| Version: | 0.1 |
| Date: | 2025-11-12 |
| Title: | Empirical Likelihood Inference of Variance Components in Linear Mixed-Effects Models |
| Author: | Jingru Zhang [aut, cre] |
| Maintainer: | Jingru Zhang <jrzhang001@gmail.com> |
| Depends: | R (≥ 3.5.0) |
| Description: | Provides empirical likelihood-based methods for the inference of variance components in linear mixed-effects models. |
| License: | GPL-2 | GPL-3 [expanded from: GPL (≥ 2)] |
| URL: | https://github.com/jingru-zhang/ELmethod |
| NeedsCompilation: | no |
| Packaged: | 2025-11-12 05:59:57 UTC; jingruzhang |
| Repository: | CRAN |
| Date/Publication: | 2025-11-17 09:00:15 UTC |
Empirical Likelihood Inference of Variance Components in Linear Mixed-Effects Models
Description
This package provides empirical likelihood-based methods for the inference of variance components in linear mixed-effects models.
Author(s)
Jingru Zhang, Haochang Shou, Hongzhe Li
Maintainer: Jingru Zhang (jrzhang001@gmail.com)
References
Zhang J., Guo W., Carpenter J.S., Leroux A., Merikangas K.R., Martin N.G., Hickie I.B., Shou H., and Li H. (2022). Empirical likelihood tests for variance components in linear mixed-effects models.
See Also
Empirical Likelihood Inference of a Local Variance Component
Description
This function provides an empirical likelihood method for the inference of a local variance component in linear mixed-effects models.
Usage
ELvar(X,Y,Philist,theta0=0,beta=NA,other=FALSE)
Arguments
X |
design matrix for all observations, in which each row represents a p-dimentional covariates. |
Y |
response vector. |
Philist |
list of design matrices of variance components.

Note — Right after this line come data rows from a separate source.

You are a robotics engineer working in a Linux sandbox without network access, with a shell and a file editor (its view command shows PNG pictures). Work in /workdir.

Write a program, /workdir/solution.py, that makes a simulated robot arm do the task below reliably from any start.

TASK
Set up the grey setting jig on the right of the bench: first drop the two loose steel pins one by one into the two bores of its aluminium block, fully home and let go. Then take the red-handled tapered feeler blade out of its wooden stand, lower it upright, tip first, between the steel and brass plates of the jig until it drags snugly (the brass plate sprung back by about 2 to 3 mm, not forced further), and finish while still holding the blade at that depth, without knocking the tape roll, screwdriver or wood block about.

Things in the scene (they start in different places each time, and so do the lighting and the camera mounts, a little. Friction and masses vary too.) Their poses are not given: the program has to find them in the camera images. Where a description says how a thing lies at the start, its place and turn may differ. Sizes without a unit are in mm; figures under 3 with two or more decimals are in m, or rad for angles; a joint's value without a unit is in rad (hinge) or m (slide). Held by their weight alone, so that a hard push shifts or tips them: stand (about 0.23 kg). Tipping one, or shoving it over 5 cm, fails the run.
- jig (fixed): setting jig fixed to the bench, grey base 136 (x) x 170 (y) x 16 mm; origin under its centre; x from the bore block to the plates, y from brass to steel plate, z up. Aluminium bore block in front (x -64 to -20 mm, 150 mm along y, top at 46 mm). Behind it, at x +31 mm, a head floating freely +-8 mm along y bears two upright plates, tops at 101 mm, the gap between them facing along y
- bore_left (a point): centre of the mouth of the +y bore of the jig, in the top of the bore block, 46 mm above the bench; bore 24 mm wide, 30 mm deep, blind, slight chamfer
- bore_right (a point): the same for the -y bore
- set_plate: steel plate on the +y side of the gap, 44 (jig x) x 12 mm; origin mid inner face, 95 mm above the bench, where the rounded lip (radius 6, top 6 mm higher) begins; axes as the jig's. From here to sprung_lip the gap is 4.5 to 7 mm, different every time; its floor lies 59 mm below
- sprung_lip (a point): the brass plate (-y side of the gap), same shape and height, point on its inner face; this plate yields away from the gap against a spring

Its i-th element is an ni by ni*d matrix that combines design matrices of variance components by columns for the i-th subject. |
theta0 |
value of the first variance component under the null. Its default value is 0. |
beta |
fixed effects. Its default value is NA (unknown fixed effects). |
other |
logical; if TRUE, the function gives auxiliary terms. Its default value is FALSE. |
Value
stat |
value of the test statistic. |
pvalue |
approximated p-value based on asymptotic theory. |
Zi, Di, Mi, nv1sq |
auxiliary terms if other=TRUE. |
References
Zhang J., Guo W., Carpenter J.S., Leroux A., Merikangas K.R., Martin N.G., Hickie I.B., Shou H., and Li H. (2022). Empirical likelihood tests for variance components in linear mixed-effects models.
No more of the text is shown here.